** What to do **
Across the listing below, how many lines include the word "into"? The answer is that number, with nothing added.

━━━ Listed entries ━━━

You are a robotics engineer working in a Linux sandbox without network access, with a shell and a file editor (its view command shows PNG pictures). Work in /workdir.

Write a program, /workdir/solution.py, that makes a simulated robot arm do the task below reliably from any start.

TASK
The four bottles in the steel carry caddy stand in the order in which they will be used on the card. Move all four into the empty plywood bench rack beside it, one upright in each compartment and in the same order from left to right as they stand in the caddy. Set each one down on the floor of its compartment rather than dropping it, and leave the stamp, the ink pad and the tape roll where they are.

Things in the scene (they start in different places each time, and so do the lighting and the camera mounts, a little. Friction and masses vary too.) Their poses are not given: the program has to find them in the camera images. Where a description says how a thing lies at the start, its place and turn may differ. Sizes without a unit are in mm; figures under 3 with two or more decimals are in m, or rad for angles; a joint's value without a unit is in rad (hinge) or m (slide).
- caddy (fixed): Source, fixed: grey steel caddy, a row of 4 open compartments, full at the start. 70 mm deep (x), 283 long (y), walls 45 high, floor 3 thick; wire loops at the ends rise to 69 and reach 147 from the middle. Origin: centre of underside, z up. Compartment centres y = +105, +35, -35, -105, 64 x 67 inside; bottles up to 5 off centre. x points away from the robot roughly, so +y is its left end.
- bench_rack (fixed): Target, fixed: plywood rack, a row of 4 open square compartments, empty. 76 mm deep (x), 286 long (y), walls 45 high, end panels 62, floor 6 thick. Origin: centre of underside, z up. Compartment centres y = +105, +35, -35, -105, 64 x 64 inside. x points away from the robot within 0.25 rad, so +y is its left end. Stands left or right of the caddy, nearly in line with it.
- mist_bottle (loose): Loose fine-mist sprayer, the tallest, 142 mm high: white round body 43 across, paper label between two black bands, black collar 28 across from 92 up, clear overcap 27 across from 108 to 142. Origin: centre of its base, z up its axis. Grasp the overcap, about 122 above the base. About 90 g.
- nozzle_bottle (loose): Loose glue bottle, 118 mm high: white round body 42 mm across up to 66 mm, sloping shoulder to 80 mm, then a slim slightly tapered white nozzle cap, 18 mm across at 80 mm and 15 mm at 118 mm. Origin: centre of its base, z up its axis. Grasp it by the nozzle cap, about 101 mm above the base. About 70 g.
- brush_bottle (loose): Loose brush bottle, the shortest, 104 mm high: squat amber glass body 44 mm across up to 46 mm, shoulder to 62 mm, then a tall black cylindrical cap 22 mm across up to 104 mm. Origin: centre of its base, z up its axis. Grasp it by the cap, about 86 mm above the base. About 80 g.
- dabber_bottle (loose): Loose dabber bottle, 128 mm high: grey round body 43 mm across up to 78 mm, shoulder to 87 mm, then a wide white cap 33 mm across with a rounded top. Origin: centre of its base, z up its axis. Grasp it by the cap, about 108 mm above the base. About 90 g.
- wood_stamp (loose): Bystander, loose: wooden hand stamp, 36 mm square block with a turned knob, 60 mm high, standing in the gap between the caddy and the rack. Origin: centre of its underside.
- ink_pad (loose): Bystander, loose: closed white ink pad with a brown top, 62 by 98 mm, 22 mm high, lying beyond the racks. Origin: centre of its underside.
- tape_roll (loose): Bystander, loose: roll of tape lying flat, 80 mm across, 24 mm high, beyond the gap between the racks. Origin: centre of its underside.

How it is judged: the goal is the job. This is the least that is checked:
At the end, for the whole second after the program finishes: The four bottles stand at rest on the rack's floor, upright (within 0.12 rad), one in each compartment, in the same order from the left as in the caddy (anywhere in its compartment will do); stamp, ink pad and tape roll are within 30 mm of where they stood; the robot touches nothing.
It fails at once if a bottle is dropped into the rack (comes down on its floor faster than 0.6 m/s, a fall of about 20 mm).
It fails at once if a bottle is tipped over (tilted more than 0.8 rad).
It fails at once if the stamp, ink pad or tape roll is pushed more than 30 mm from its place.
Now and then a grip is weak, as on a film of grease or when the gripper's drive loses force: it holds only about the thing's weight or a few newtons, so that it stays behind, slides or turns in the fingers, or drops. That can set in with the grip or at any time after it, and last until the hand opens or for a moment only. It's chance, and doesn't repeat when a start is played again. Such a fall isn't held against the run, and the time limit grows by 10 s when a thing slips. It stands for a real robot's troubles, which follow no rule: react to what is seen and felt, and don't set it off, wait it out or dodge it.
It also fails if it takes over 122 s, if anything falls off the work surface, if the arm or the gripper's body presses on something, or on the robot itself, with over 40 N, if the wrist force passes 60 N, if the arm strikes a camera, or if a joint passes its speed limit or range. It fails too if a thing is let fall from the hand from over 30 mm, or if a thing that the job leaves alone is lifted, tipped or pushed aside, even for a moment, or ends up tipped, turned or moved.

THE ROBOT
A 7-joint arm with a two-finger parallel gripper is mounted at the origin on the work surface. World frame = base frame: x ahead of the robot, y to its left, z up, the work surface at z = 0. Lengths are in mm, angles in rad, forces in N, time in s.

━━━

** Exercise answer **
2